風俗営業は住宅地において営業することが望ましくないとされているため、風俗営業を営むことができるのは、原則として住居地域ではない以下の用途地域内に所在する営業所に限られます。
- 商業地域
- 近隣商業地域
- 準工業地域
- 工業地域
- 工業専用地域
- 無指定地域
ただし、これは原則であり、自治体によってはこれら以外の用途地域内でも風俗営業を行うことが認められている場合があります。実際に、都道府県をまたいで申請を行うと、運用方法に違いがあることを実感することがあります。
構造要件
風俗営業では、善良な風俗と清浄な風俗環境を維持するため、営業所内の施設や設備に細かな要件が定められています。
- 客室内部構造:見通しを妨げる設備を設けないこと
- 客室の出入口:施錠の設備を設けないこと(営業所外に直接通ずる出入口は可)
- 営業所の照度:10ルクス超であること
- その他:善良な風俗や清浄な風俗環境を害する恐れのある設備を設けないこと、騒音や振動が一定の数値に満たないこと
「見通しを妨げる設備」とは、高さが1m以上となる設備を指します。具体的には、テーブル、イス、カウンター、観葉植物、ラックなどすべての物品が含まれます。また、極端なL字型の客室の構造も指摘される場合があります。

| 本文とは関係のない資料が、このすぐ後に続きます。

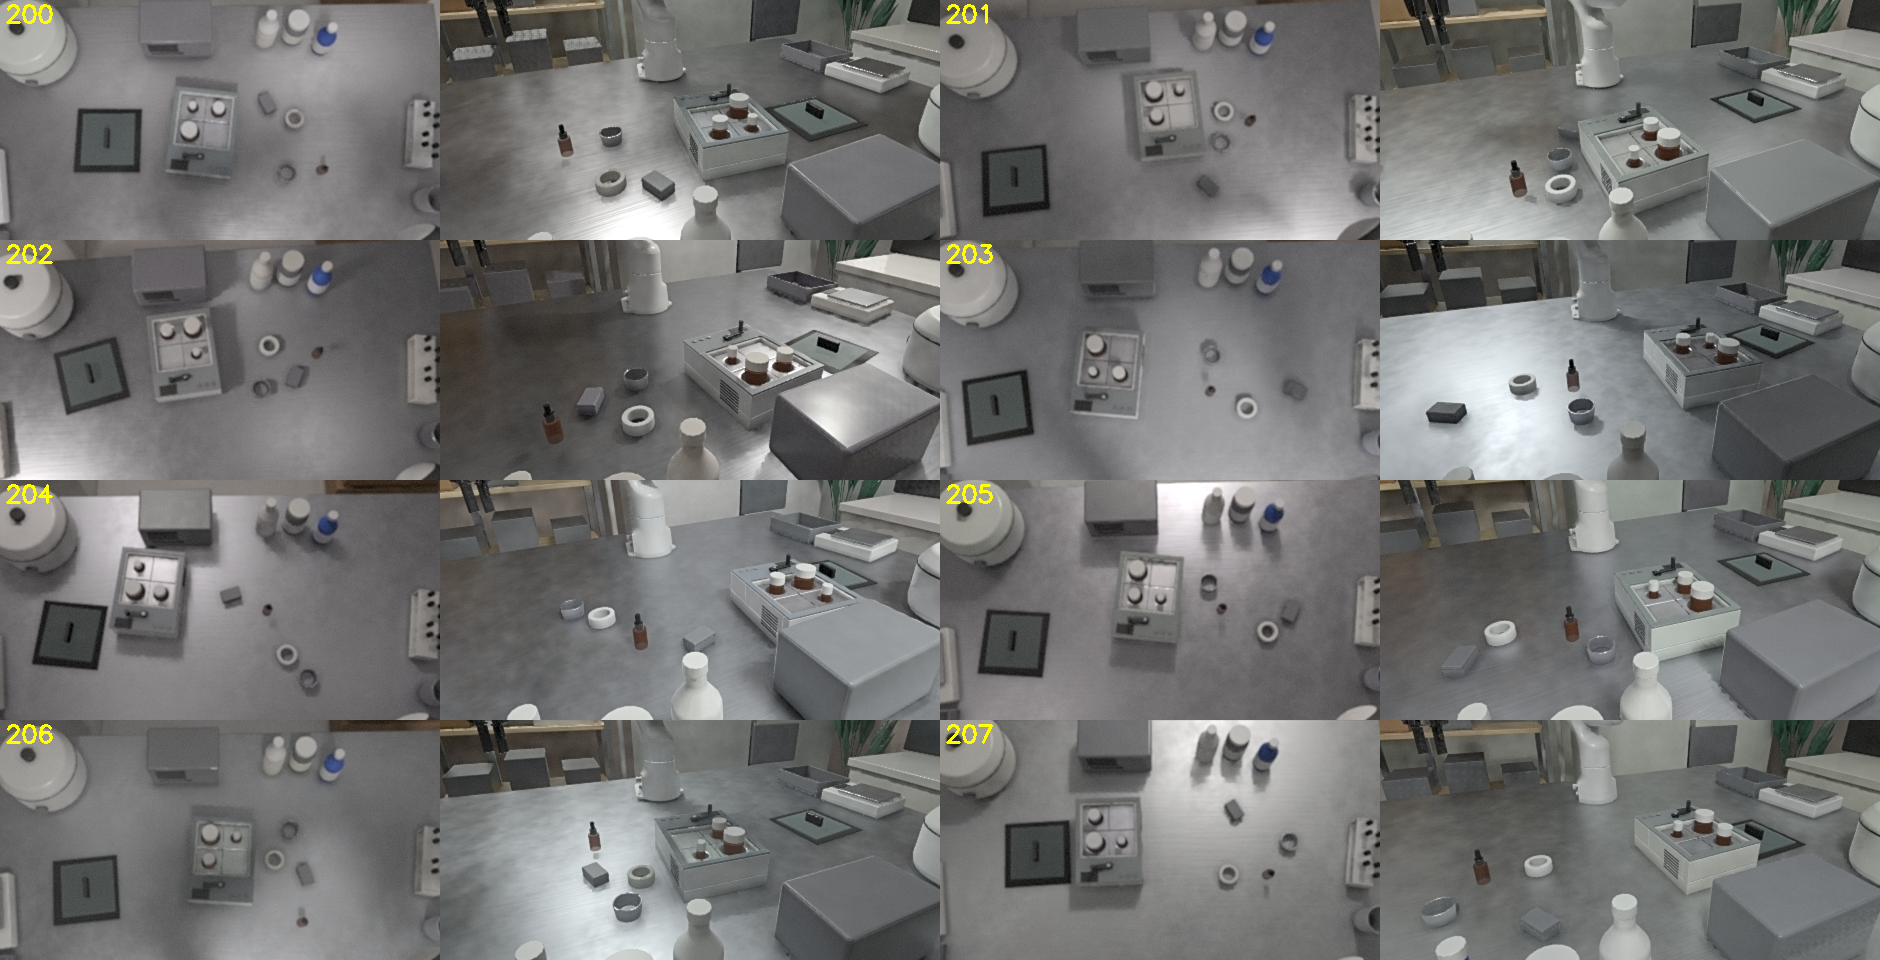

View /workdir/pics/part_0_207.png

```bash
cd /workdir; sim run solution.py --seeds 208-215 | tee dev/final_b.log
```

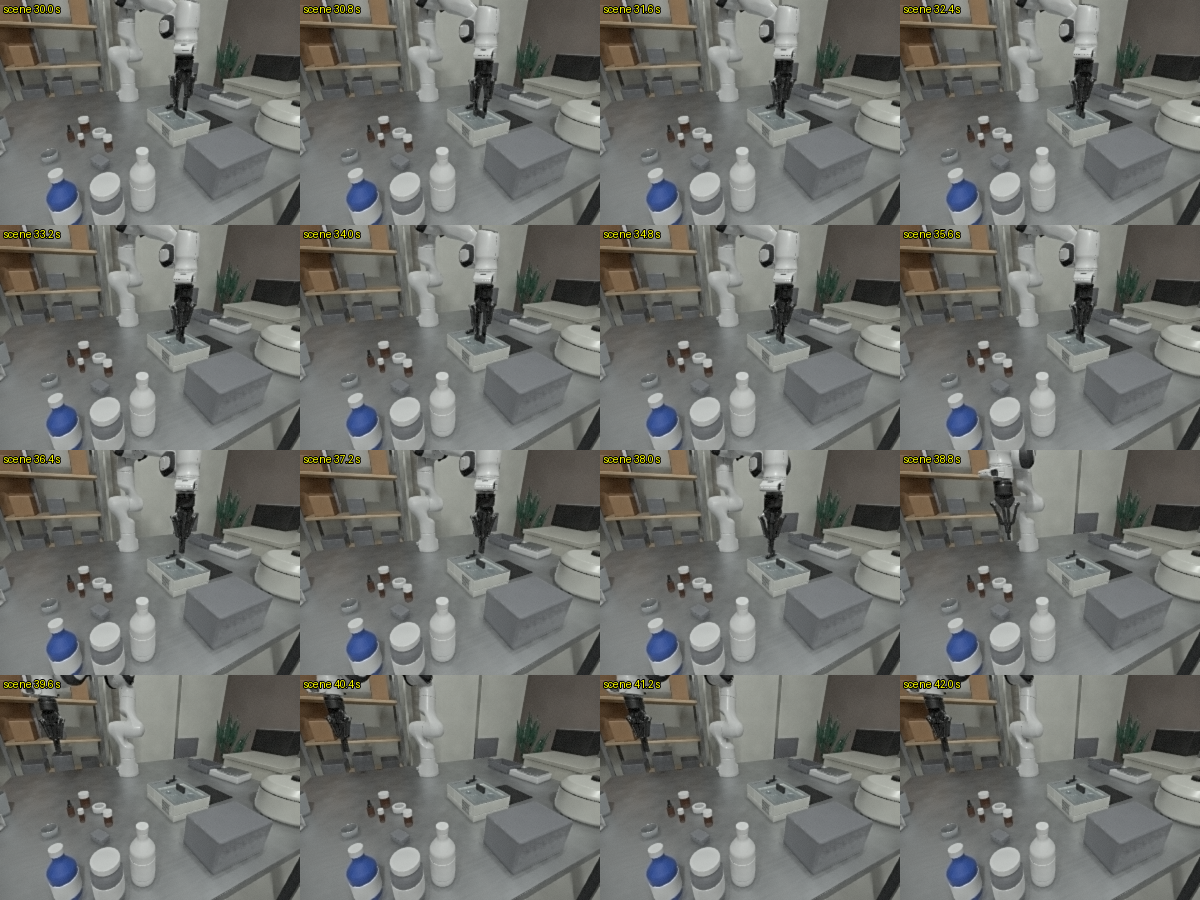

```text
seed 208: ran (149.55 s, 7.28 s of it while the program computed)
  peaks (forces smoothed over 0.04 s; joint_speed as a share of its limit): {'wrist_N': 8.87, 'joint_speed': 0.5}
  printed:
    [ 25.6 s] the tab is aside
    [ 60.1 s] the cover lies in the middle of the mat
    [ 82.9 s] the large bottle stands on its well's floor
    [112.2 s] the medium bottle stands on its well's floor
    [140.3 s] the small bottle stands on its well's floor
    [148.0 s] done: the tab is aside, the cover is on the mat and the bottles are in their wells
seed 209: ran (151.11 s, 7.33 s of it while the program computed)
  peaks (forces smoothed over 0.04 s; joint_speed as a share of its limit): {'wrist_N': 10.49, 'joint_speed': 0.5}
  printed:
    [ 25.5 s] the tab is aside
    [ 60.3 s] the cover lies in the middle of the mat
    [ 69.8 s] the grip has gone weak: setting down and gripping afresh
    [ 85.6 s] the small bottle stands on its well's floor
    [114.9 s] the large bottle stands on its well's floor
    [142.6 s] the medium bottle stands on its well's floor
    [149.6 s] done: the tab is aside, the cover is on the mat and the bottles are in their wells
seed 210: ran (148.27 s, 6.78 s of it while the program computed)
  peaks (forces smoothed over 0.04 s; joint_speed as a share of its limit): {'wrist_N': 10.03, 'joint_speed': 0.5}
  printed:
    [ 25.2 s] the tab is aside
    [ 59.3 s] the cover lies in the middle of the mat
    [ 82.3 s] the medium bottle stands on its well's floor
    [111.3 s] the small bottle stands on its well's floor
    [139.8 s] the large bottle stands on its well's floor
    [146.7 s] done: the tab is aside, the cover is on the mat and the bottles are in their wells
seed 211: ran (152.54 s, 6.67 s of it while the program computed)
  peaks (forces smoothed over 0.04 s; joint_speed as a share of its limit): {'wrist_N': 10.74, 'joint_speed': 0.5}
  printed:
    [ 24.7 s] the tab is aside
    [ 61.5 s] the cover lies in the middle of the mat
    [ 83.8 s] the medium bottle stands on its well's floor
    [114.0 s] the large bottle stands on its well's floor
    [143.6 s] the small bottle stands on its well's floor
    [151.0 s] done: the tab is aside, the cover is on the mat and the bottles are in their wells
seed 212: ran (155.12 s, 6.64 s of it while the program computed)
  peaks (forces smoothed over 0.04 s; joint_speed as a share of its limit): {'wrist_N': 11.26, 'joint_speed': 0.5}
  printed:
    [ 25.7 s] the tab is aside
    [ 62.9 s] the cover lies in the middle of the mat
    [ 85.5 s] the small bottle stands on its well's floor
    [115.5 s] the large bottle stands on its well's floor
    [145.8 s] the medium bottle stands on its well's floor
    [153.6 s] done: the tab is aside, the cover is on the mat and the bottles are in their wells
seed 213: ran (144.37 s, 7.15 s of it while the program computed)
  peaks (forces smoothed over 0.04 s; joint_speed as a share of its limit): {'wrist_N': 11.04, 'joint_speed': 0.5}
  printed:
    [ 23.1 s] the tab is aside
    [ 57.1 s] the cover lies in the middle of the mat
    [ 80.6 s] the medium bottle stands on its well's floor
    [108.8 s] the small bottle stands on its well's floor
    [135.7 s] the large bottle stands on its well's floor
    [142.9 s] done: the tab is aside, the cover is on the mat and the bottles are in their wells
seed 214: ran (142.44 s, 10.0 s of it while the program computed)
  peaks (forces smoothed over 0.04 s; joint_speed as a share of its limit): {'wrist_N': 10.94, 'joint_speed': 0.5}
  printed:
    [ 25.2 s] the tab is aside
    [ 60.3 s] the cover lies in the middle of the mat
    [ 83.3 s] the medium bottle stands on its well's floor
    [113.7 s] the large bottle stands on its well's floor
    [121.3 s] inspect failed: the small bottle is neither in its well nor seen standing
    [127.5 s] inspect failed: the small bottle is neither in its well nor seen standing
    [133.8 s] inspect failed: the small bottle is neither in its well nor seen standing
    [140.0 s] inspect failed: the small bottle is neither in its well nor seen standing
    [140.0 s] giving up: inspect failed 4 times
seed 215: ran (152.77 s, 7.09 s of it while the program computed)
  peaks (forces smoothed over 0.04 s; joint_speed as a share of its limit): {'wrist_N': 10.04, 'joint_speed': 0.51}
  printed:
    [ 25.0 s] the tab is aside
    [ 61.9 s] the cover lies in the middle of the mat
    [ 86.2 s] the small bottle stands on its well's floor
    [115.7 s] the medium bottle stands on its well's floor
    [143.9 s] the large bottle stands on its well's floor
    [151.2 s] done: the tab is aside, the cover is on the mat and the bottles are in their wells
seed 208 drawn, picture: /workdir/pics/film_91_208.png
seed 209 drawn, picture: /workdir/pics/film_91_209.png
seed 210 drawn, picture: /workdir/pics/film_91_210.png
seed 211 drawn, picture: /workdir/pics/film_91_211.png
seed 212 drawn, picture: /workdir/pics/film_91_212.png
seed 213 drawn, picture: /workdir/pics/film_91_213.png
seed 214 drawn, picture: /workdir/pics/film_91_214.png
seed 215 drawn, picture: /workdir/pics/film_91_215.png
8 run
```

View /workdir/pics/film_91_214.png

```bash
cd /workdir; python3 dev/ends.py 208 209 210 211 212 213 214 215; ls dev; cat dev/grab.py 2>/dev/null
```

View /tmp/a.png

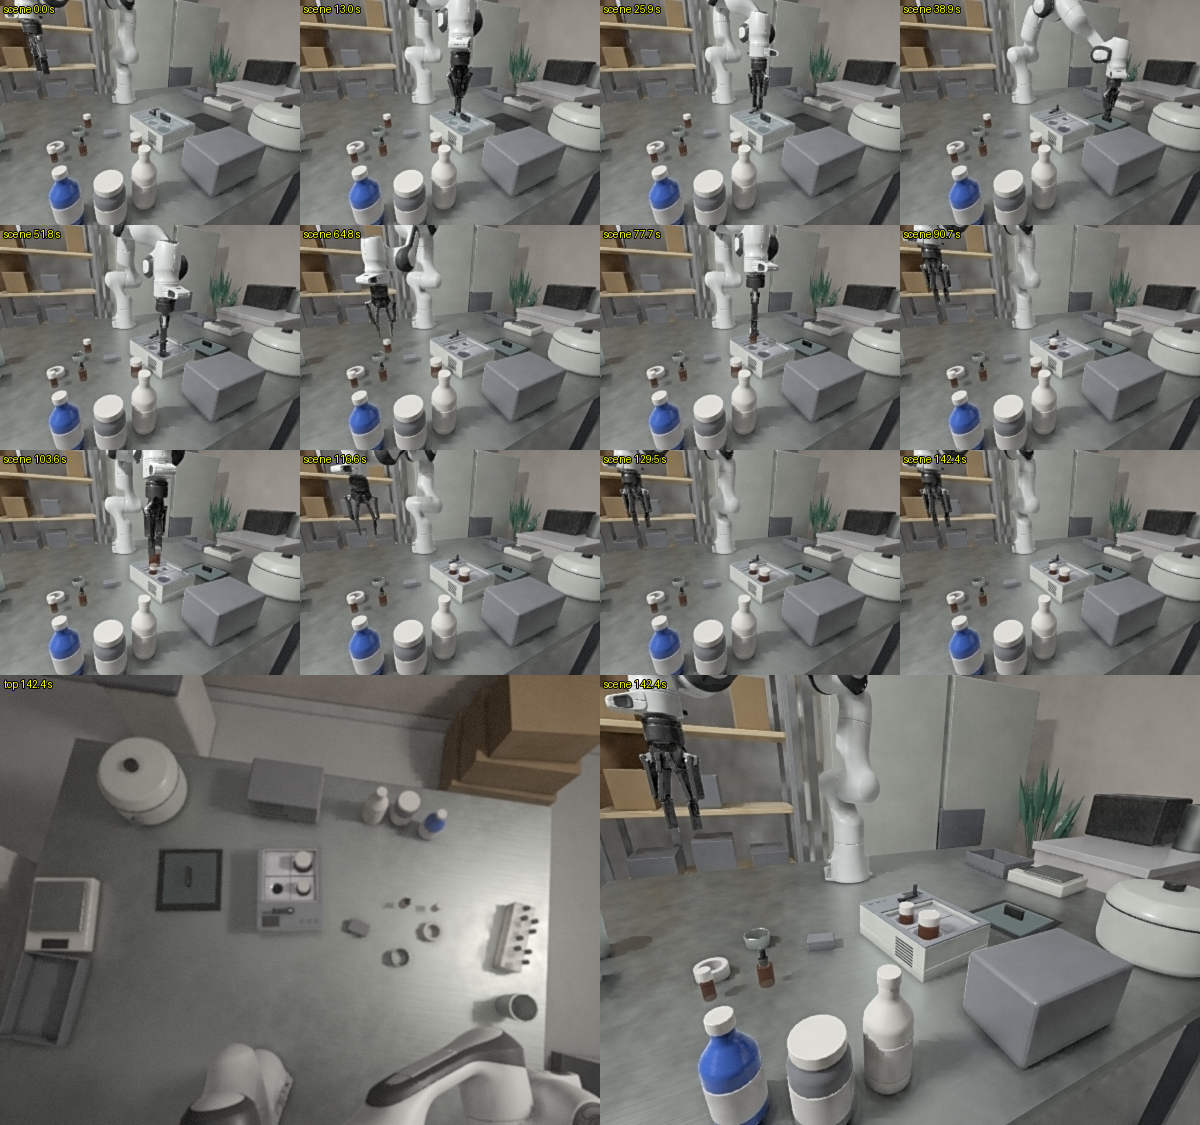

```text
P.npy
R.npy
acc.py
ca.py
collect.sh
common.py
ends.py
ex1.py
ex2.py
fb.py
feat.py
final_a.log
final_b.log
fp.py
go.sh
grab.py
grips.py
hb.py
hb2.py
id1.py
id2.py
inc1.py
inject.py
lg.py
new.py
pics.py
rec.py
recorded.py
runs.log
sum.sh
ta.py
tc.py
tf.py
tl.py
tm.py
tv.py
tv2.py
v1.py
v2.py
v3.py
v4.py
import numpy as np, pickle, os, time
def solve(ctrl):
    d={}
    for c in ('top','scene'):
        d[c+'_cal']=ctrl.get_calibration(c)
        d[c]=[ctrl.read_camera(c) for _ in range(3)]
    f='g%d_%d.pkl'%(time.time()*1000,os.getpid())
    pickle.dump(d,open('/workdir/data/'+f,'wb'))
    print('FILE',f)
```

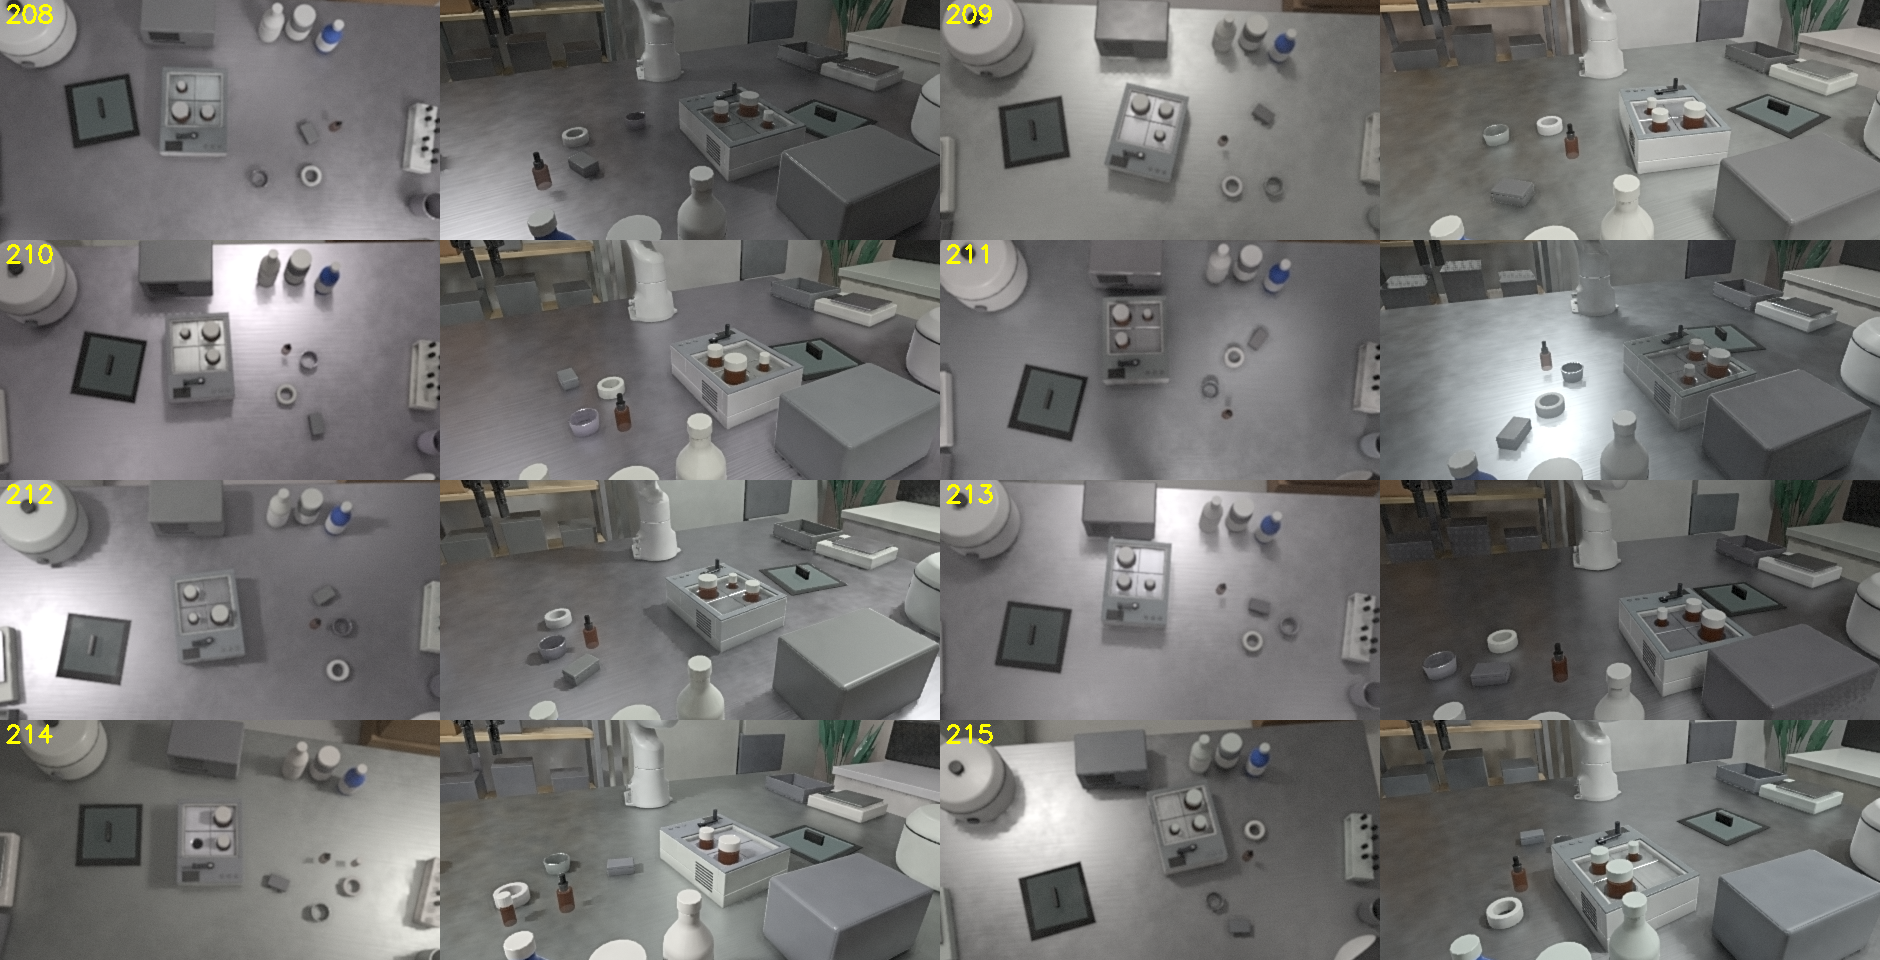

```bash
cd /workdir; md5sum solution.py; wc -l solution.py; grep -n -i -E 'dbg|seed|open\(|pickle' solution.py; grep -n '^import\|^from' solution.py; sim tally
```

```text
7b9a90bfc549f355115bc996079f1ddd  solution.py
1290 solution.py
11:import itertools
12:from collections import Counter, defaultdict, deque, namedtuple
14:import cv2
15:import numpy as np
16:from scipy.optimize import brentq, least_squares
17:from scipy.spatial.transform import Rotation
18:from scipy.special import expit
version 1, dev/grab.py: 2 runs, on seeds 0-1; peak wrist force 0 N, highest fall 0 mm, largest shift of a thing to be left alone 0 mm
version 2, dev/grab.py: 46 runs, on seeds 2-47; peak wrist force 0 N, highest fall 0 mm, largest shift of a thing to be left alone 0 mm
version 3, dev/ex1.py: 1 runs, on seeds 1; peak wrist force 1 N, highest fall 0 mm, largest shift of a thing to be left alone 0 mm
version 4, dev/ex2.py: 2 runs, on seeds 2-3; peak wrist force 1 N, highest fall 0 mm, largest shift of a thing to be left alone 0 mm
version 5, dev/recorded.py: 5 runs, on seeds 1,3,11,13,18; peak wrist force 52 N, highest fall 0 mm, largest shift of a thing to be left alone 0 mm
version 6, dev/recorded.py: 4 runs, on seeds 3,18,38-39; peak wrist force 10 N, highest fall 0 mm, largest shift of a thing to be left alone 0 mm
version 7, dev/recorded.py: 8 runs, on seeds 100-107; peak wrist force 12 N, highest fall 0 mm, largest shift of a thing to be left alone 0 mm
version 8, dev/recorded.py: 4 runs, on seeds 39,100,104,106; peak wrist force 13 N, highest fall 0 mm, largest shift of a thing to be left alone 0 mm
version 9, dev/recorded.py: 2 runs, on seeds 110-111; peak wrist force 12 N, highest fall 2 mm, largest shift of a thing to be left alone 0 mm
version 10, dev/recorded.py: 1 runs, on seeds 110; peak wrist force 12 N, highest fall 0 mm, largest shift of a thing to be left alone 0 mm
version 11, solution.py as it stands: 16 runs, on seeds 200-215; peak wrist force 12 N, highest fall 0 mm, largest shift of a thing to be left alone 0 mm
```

営業所の出入口には施錠の設備を設けることはできません。営業所の出入口に鍵が付いている場合でも、特に問題ありませんが、個室や二重扉に施錠をすることは認められていません。
また、営業所内の照度は常に10ルクス超である必要がありますが、調光器(スライダックス)を使用することは認められていません。
賞金大会の開催について
雀荘に関する相談の中で、時折受けるのが「雀荘内で賞金の出る大会を開催したい」という内容です。すでに説明した通り、雀荘では遊戯の結果に応じて客に景品を提供することは認められていません。
一方で、インターネット上ではプロ・アマを問わずに参加することができる賞金制の「全国麻雀選手権」が開催されており、「それならば雀荘内で賞金の出る大会を開催しても良いじゃないか」という考え方も理解できます。
しかし、法律はこれを簡単には認めてくれません。基本的に、賞金制の麻雀大会を雀荘で開催することは、刑法や風営法上の観点から禁止されています。